Je suis désolé pour New York. Félicitations pour ne pas avoir abandonné à la réception de la réponse.
C’est vrai que Rimouski, c’est une très belle région, très agréable. Depuis que je suis adolescent, je m’y suis arrêté de nombreuses fois. J’y ai de la famille. Mais je n’y suis pas retourné ces dernières années.
On dit en effet que d’avoir un amoureux qui parle une autre langue, c’est la meilleure façon d’apprendre sa langue. Dans mon cas, je crois que ça n’a fonctionné ; mes amoureux anglophones ont mieux appris le français que moi l’anglais. Toutefois, à cause d’eux, plus qu’avec eux, j’ai appris l’anglais. Je ne remarque plus si j’écoute un film ou la télévision en anglais ou en français.
Il faudra cependant que j’aille, le plus tôt possible, polir tout ça en Angleterre :)
@ Alcib : J’ai beaucoup de mal avec l’accent britannique. Pour le marathon, j’envisage aussi celui de Montréal. Ça évite le stress du voyage et j’imagine que dormir dans son lit, la veille, ça peut aider…
On s’adapte rapidement à l’accent britannique. Depuis plusieurs années, c’est l’accent d’ici, et celui des États-uniens, avec lesquels j’ai du mal. On s’habitue vite à la qualité :)
Dormir dans son lit, oui, ça peut certainement aider à être plus en forme le lendemain… à condition de pouvoir dormir.
Mais il m’est arrivé de passer la nuit dans un lit que je ne connaissais pas quelques heures auparavant et, le lendemain, d’être choisi (après un examen écrit) pour participer le jour même à un jeu télévisé dans lequel j’avais remporté pas mal d’argent :)
Pour un premier marathon pour ma part je recommande fortement de le faire chez soi (mon premier a été à Paris) surtout qu’avec le stress tu ne dormiras probablement pas beaucoup la nuit d’avant
@ Patrick : Le mauvais côté du marathon de Montréal, c’est qu’il y a peu de spectateurs sur la majorité du trajet. Une partie du parcours traverse une zone industrielle déprimante. Et l’an dernier, l’arrivée était vraiment mal organisée.
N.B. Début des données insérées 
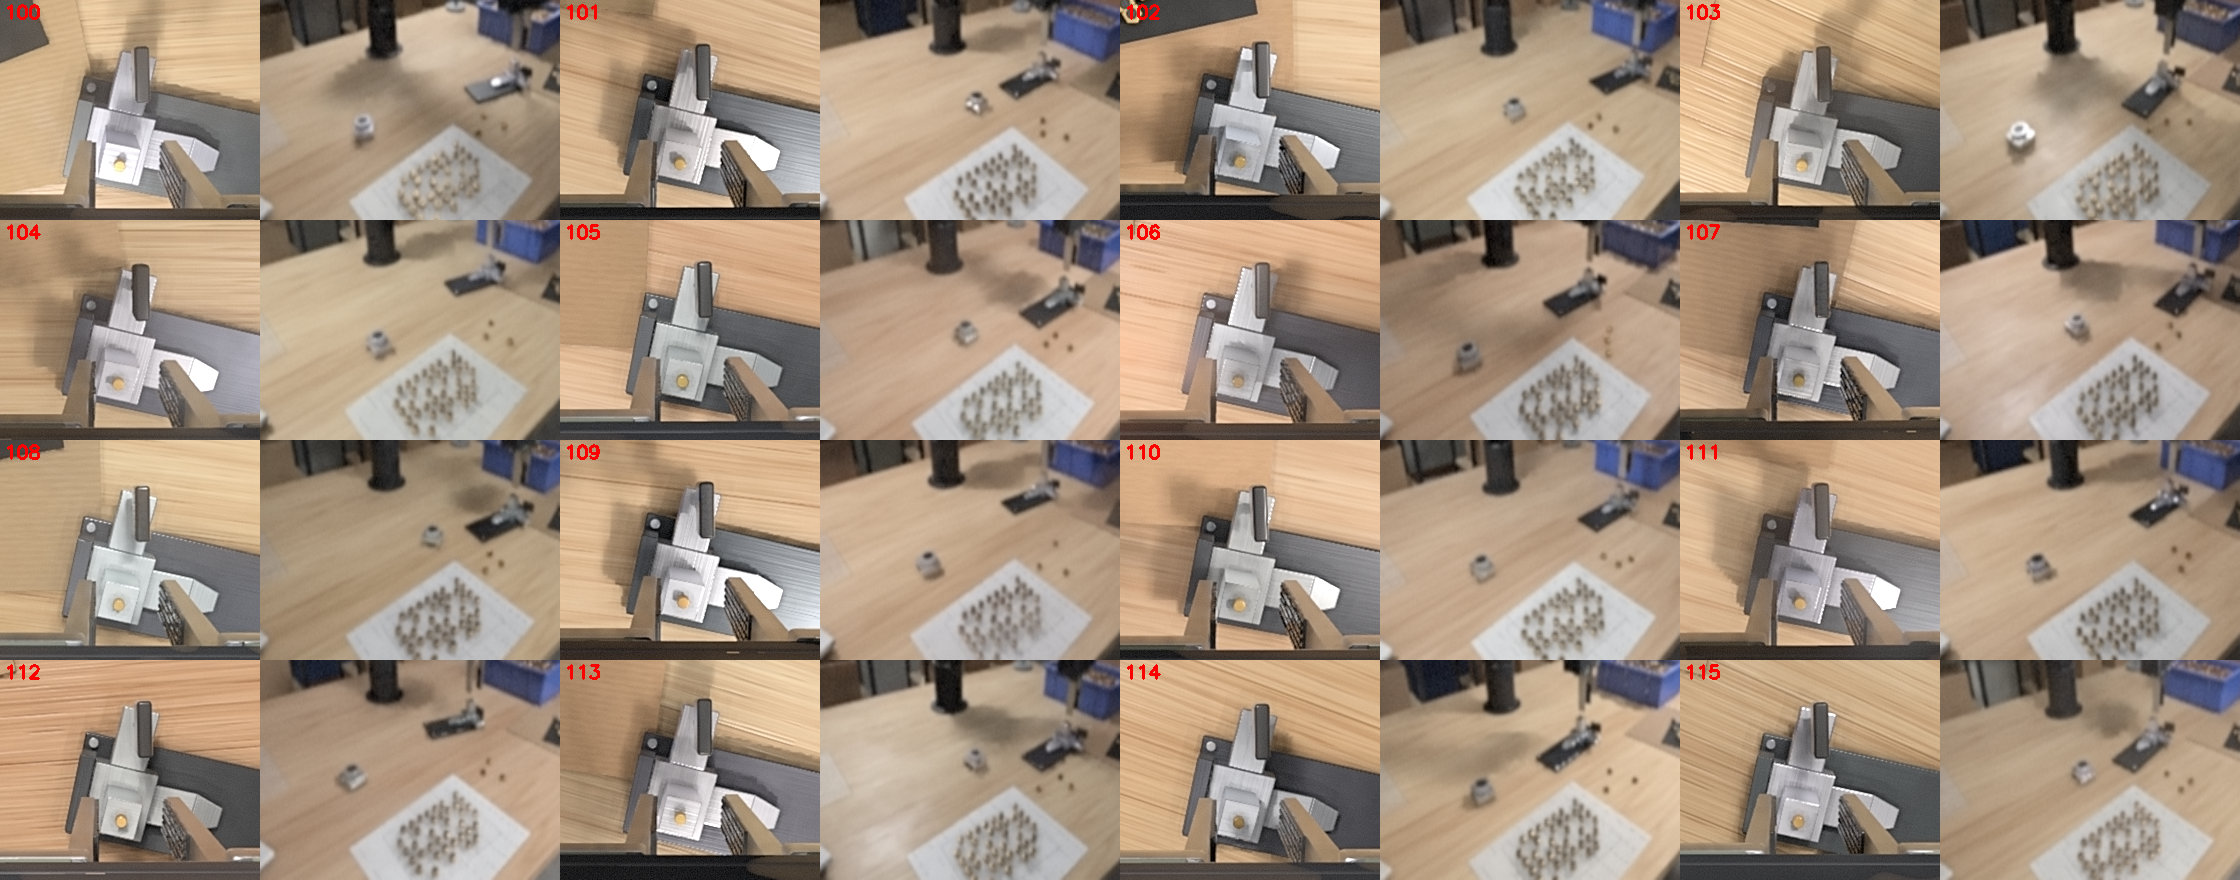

Dans mon lit ou ailleurs, je risque de ne pas dormir. Malgré tout, je penche pour Montréal. Je me laisse la semaine pour décider.
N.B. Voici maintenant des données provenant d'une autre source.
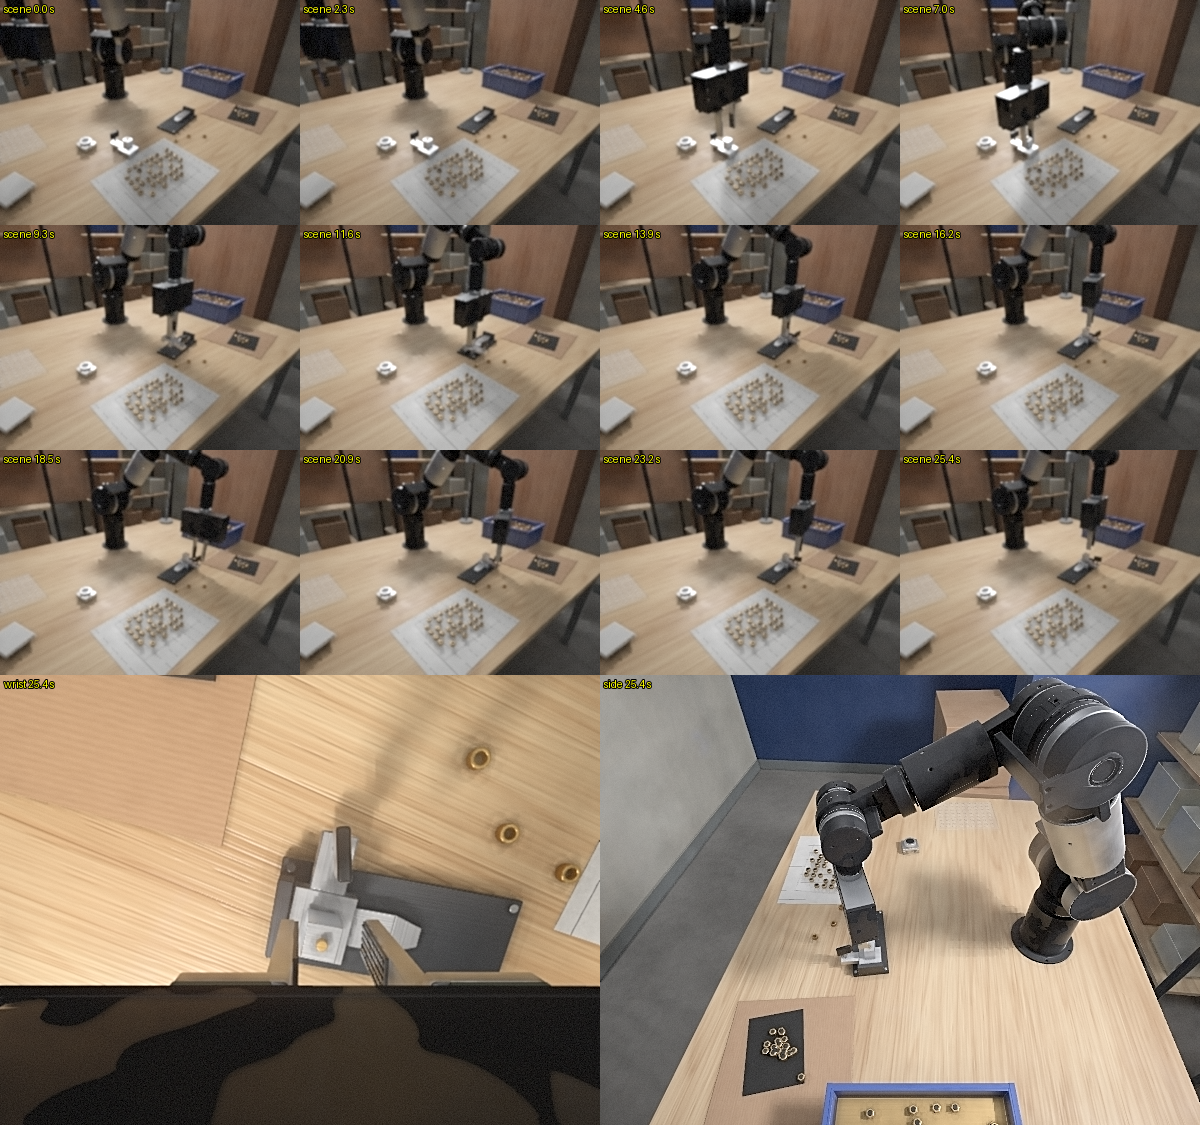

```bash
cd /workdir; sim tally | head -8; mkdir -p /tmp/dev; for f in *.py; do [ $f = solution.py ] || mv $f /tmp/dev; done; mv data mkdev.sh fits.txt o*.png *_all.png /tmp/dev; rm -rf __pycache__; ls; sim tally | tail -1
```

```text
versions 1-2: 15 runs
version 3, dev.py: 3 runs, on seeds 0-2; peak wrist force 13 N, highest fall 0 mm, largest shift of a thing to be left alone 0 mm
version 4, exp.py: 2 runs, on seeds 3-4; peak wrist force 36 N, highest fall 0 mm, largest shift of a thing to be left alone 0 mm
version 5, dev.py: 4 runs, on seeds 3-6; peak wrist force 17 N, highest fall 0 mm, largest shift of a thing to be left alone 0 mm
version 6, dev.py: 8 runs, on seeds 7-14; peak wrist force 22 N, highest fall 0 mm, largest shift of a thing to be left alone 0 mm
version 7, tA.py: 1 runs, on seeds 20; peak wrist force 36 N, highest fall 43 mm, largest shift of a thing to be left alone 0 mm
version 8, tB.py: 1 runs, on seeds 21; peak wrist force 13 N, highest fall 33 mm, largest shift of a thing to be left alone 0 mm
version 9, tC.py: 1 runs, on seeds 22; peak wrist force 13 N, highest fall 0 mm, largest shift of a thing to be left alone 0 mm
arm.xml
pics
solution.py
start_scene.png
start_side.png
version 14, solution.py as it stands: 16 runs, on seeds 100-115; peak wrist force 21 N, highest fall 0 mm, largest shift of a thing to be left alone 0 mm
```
@ Alcib : Je trouve l’accent britannique charmant et très sexy. Mais je ne lui attribue aucune supériorité sur l’anglais de l’Amérique du Nord. (Comme je ne pense pas que le français parlé en France soit supérieur à celui parlé au Québec.) Ces façons de vivre et de faire évoluer une langue, ces accents sont simplement différents et je crois que c’est cet aspect vivant des langues qui en fait toute la beauté.